In systematically examining a great many indigenous psychotherapeutic methods and their relationship to modern psychotherapy, it becomes clear that there are five major characteristics that separate the two variants from one another.
The first is concerned with role and influence within the general community; having been reduced to operate within a denomination of scientific inquiry known as medicine, the modern physician enacts only a marginal influence upon the patient, and then only to heal him or her of a physical or mental ailment with the use of therapeutic agents like drugs. On the other hand medicine men or healers were more actively involved in the community because their experience of the world was deeply rooted in the belief that cosmogony and history were inexplicably associated with collective health and general wellbeing. A holistic and animistic view also meant that one could be multifarious in their concerns and occupation; it was not uncommon for healers to be chieftains, magicians, and priests, or all of these highly illustrious professions together. “It is an insult to the medicine man to call him the ancestor of the modern physician. He is that, to be sure, but he is much more, namely the ancestor of most of our professions,” says Henry Sigerist in his A History of Medicine (1951).
Another difference involves the fundamental reasoning behind the therapeutic method. In modern medicine the patient places his or her faith in various medications that have been prescribed by a doctor to shroud symptoms caused by an imminent pathogen or eradicate it altogether. The advancements in the scientific understanding of human biology and physiology over the last few centuries have certainly made these healing techniques viable. Primitive psychotherapy, however, employed forms of suggestion and an authoritative, undisputed belief in the healer’s persona as well as confidence in his natural and supernatural abilities to heal maladies. According to Alphonse Maeder (1963) there were three elementary types: lay healers, magicians or wizards, and religious healers or tribal priests. The first breed treated their patients rationally or through means not completely unfamiliar to our contemporary ‘Western” logic, the second by means of suggestion, and the third through the unconscious projection of the Saviour archetype or any archetype of individual or collective salvation.
The third point has to make do with tuition and accreditation. The twenty-first century physician acquires full rights to practice after satisfying certain requirements at institutions called universities whilst the medicine man attains his “professional” status through initiatory rites that are psychopathological in nature and are aimed at familiarizing their candidate with the tribe’s collective knowledge and pastoral traditions.

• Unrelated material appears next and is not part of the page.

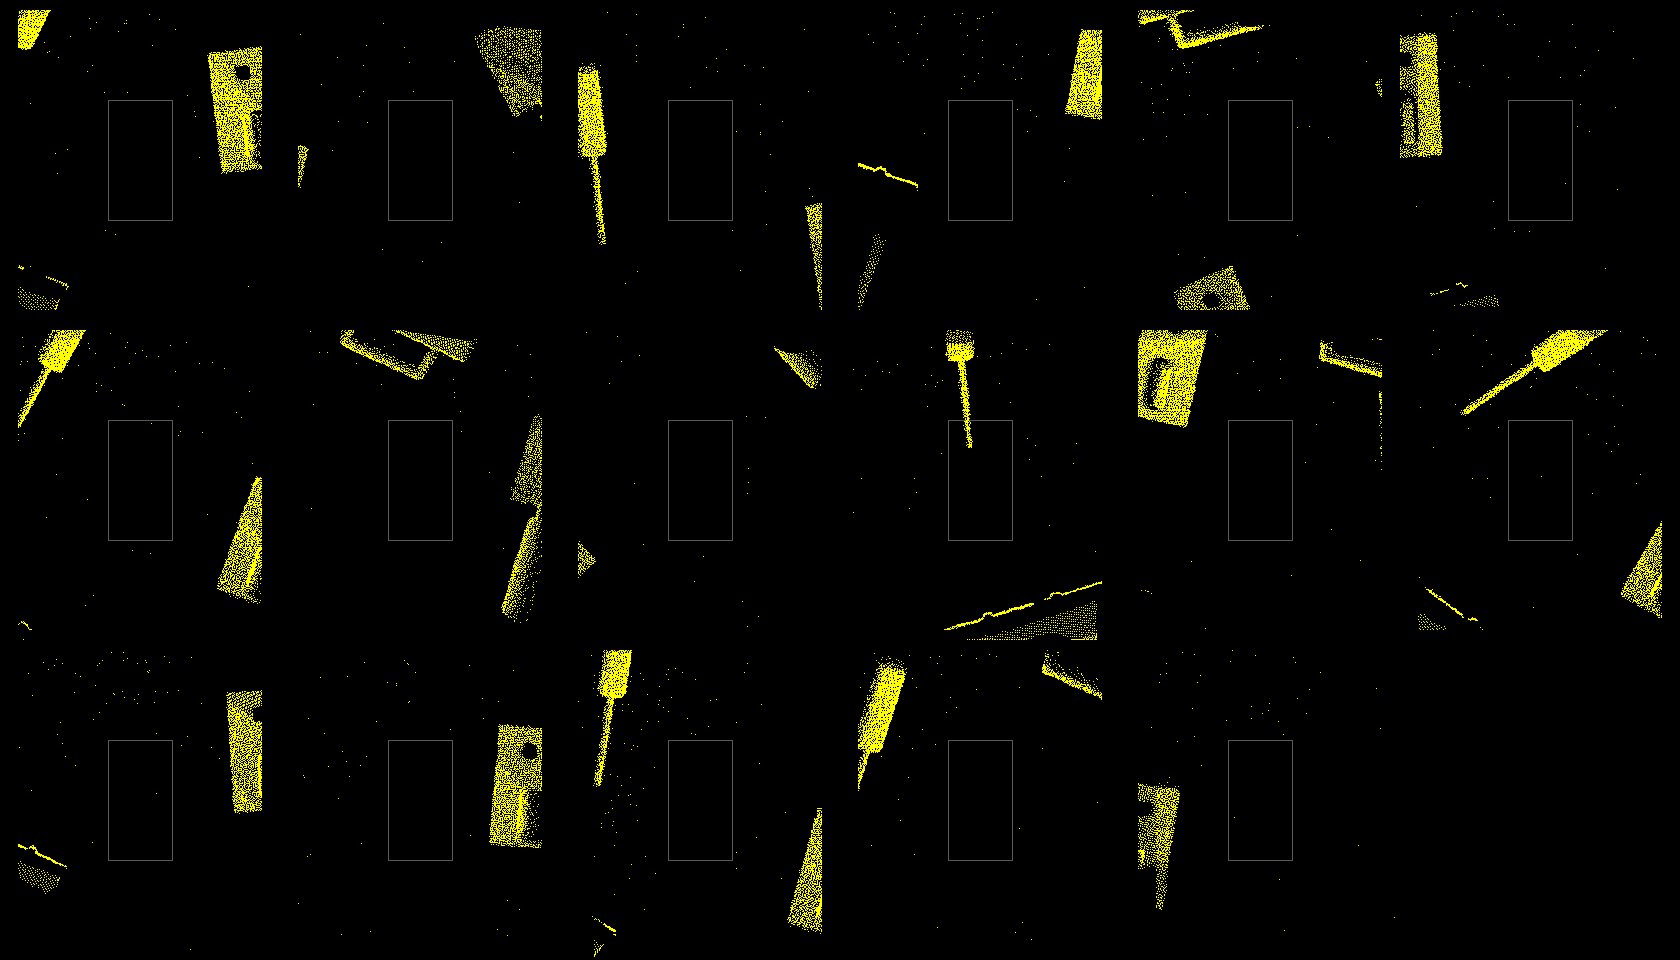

An article by Erwin H. Ackerkneckt in the Bulletin of the History of Medicine entitled “Problems of Primitive Medicine” recognizes three types of healers: the non-inspirational medicine man, the inspirational medicine man, and the true shaman. Non-inspirational types depend on psychedelic substances or fasting to facilitate visionary experiences through which the “cure” might be bequeathed, inspirational types on hypnotic procedures or trance states, and true shamans who attain their supernatural abilities by voluntary subjecting themselves to a succession of great hardships.
A further discrepancy between indigenous healing and modern psychotherapy is the former’s almost exclusive dependence upon an empirical model of therapy that is psychological in nature. In a culture where material and spiritual planes like mind-body were often blurred and frequently confused it makes perfect sense that sicknesses of different etiology would be classed and treated using the same approach.
Fifth and last of these characteristics is the emphasis on the individual and/or collective. Whereas the psychotherapeutic method in the developed countries exhibits a preference for confidential one-on-one consultations and medical procedures the indigenous method is conducted within a collective ceremonial milieu, often with religious or theological overtones. In many ways indigenous therapy is a public event open to relatives, friends, and even the patient’s whole tribe.
Some of the therapeutic methods we’ve looked at, their place of origin, and their period of emergence are listed below:
(1) Disease-object intrusion appears to have emerged from the Old World (Africa, Asia, and Europe) during the Palaeolithic period.
(2) Soul loss evolved in Siberia during the Palaeolithic period.
(3) Spirit intrusion appears to have sprung forth from Western Asia at the end of the Pleistocene epoch.
(4) Breach of taboo emerged from the Old World and is fairly recent in comparison to other indigenous therapeutic methods.
(5) Sorcery, voodoo, and black magic are widespread amongst indigenous populations and their chronological origin is indeterminate.